David Daleiden says he decided to go after Planned Parenthood’s fetal tissue programs after a week of nightmares stemming from a conversation about it.
“I was crying and had nightmares for like seven days after that,” Daleiden said on a call with activists and media Tuesday night. “I felt this particular issue of abortion really deserved to be shouted from the rooftops.”
Twenty-six-year-old Daleiden has grabbed the attention of Congress and sparked a major battle over defunding Planned Parenthood with a series of videos exploring Planned Parenthood’s involvement in providing aborted fetal tissue for medical research.
Over 30 months, he collected hours of undercover footage with top Planned Parenthood officials and biomedical companies that contract with clinics for the tissue. He compiled it all into a series of videos, which have forced Planned Parenthood defend itself and fired up Republicans to try to strip the group’s federal dollars.
What sparked the idea for the investigation was a conversation five years ago with anti-abortion activist Mark Crutcher of Life Dynamics, Daleiden said Tuesday night in his most candid and detailed explanation of the project yet.
Crutcher made his own video more than a decade ago about Planned Parenthood’s involvement in providing aborted fetal tissue. After a three-hour conversation with Crutcher, Daleiden decided he had to do something.

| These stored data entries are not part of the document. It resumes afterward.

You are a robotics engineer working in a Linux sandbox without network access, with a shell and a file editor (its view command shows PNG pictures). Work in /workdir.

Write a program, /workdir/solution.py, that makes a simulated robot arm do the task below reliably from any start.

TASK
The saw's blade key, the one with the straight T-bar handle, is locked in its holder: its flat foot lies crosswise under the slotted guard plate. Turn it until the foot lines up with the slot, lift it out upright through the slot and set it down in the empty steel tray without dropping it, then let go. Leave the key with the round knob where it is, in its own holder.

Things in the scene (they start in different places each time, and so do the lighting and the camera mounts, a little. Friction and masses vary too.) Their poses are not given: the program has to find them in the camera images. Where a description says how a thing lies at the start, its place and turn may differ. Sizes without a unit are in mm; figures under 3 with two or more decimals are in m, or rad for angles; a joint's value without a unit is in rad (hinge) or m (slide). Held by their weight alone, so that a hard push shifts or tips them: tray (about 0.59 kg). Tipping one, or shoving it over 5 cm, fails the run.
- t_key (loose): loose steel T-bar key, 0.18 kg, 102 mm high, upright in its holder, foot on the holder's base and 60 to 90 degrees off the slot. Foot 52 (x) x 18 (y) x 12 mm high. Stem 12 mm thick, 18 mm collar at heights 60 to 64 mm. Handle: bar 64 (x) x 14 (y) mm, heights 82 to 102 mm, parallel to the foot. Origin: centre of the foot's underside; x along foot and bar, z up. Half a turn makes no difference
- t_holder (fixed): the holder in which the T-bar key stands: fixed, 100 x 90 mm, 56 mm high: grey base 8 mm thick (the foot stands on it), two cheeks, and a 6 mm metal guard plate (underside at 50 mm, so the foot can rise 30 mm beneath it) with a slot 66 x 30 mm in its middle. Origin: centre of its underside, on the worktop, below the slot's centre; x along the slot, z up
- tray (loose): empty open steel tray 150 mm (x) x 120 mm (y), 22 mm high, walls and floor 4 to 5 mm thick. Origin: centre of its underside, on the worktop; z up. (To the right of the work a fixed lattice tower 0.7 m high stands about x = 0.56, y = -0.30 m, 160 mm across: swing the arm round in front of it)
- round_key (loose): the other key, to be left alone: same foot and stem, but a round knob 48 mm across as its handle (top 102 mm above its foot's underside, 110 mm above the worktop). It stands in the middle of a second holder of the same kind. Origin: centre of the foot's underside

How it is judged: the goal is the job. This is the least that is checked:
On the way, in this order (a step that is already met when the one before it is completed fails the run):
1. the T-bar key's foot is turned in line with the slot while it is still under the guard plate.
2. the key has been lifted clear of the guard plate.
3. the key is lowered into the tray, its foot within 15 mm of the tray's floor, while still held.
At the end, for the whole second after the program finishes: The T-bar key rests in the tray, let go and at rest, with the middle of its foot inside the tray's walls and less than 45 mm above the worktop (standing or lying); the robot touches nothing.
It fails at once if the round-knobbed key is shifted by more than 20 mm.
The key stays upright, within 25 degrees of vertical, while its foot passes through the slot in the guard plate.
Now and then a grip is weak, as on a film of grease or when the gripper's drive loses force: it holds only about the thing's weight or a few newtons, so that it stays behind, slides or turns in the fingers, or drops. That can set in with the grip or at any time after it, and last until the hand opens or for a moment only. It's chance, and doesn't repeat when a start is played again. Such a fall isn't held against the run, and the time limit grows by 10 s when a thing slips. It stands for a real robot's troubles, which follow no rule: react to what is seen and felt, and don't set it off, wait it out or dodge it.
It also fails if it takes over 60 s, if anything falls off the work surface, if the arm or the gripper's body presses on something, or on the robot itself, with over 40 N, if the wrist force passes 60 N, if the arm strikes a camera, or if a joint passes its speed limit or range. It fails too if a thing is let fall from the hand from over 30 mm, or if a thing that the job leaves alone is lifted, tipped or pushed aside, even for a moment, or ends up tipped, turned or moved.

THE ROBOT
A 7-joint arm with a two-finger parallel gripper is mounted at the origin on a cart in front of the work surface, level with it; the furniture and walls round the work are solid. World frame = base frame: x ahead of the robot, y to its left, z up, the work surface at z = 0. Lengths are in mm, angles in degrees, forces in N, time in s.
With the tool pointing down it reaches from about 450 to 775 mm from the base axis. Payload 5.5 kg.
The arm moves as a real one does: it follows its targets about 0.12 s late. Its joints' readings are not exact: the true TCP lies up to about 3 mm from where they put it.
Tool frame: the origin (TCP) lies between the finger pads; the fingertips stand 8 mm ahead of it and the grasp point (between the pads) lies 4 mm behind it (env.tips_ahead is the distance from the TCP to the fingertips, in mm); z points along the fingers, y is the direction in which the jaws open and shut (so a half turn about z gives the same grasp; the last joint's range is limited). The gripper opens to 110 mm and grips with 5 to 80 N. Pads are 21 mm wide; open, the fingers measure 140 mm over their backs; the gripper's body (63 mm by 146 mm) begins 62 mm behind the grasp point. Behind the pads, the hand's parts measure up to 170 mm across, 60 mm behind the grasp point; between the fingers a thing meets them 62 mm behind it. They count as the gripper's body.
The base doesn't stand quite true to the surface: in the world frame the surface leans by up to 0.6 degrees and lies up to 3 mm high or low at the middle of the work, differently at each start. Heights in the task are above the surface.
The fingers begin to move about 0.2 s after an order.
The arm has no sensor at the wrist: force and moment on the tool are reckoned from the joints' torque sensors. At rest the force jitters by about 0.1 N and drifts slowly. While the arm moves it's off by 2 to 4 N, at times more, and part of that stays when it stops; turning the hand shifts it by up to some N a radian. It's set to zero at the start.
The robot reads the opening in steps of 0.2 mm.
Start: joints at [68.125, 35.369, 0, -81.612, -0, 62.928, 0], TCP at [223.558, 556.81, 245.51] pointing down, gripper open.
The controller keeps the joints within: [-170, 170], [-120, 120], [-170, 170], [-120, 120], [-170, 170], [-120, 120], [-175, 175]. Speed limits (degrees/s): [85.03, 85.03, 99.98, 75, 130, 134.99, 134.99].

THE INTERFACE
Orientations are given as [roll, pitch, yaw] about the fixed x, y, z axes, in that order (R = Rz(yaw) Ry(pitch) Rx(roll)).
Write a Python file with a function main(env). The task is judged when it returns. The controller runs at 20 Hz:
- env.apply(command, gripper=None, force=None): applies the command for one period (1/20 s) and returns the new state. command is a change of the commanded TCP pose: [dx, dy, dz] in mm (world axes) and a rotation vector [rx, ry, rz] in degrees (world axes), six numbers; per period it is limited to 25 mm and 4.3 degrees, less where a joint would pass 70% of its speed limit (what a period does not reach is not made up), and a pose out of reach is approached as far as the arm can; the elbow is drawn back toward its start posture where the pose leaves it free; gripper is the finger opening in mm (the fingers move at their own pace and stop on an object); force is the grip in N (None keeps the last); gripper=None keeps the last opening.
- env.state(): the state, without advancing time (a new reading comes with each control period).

What motivated him, he said, was an irony. Human fetuses are extremely useful for scientific research because they’re human. But to Daleiden and other abortion foes, the humanity of a fetus is the reason they believe abortions should be illegal in the first place.
“Their humanity is not considered fully equal enough to the rest of us in order to be fully protected by our law,” Daleiden said. “Yet it’s precisely the humanity of the unborn child that makes them so valuable for scientific exploration.”
Planned Parenthood has apologized for the “tone” used by its officials, but insists it has done nothing wrong by being compensated for fetal tissue. Federal law allows compensation — but only for overhead costs.
And that’s a key debate the videos have sparked — whether the $60 to $100 Planned Parenthood clinics appear to have collected per fetus goes beyond paying for just overhead costs. Daleiden says he’s sure it does. And bringing the public’s attention to that is the biggest positive effect of his videos, he believes.
Daleiden names two other things he feels his videos have done — they’ve proven that Planned Parenthood performs illegal abortion procedures in order to keep certain body parts intact, and show that those at the top of the organization have been involved in supplying aborted fetal tissue.
“I think what may be different now because of these videos and the public discourse about abortion is that the out-of-sight, out-of-mind mantra that propels the abortion movement for so long…that is now forever gone,” he said.
Disguised as representatives of a fake human tissue company, Daleiden and a female cohort secretly recorded hours of conversations with Planned Parenthood officials and employees of biomedical companies that have contracted with some of its clinics for aborted fetal tissue.
His group founded for the project, dubbed the Center for Medical Progress, released the first video in mid-July. Daleiden has since released nine others, the most recent on Tuesday.
There’s some remaining footage that Daleiden still wants to release but hasn’t been allowed to, due to a lawsuit brought by the National Abortion Federation, the professional association for U.S. abortion providers. Daleiden took videos at the group’s annual conference.
The NAF got a temporary restraining order from a federal court in California prohibiting him from releasing the footage, arguing that he deceitfully posed as an exhibitor and signed a nondisclosure agreement that he had no intention of honoring. The association also says Daleiden’s group broke a state law barring the recording of “confidential communication” without consent.
On Monday the Center for Medical Progress asked the U.S. Court of Appeals for the Ninth Circuit to overturn the lower court’s ruling, arguing that its First Amendment rights are being violated.
Even if Daleiden isn’t able to release that particular footage, he’s gained a permanent place among anti-abortion activists as someone who’s been able to put Planned Parenthood on the hotseat, as many others have long tried to do.
“What he is revealing is something like we have never seen in the pro-life movement,” said Katie Short, who is representing Daleiden in court as an attorney for the Life Legal Defense Foundation. “Those of us who have been doing this for decades say we’ve never seen anything like this before.”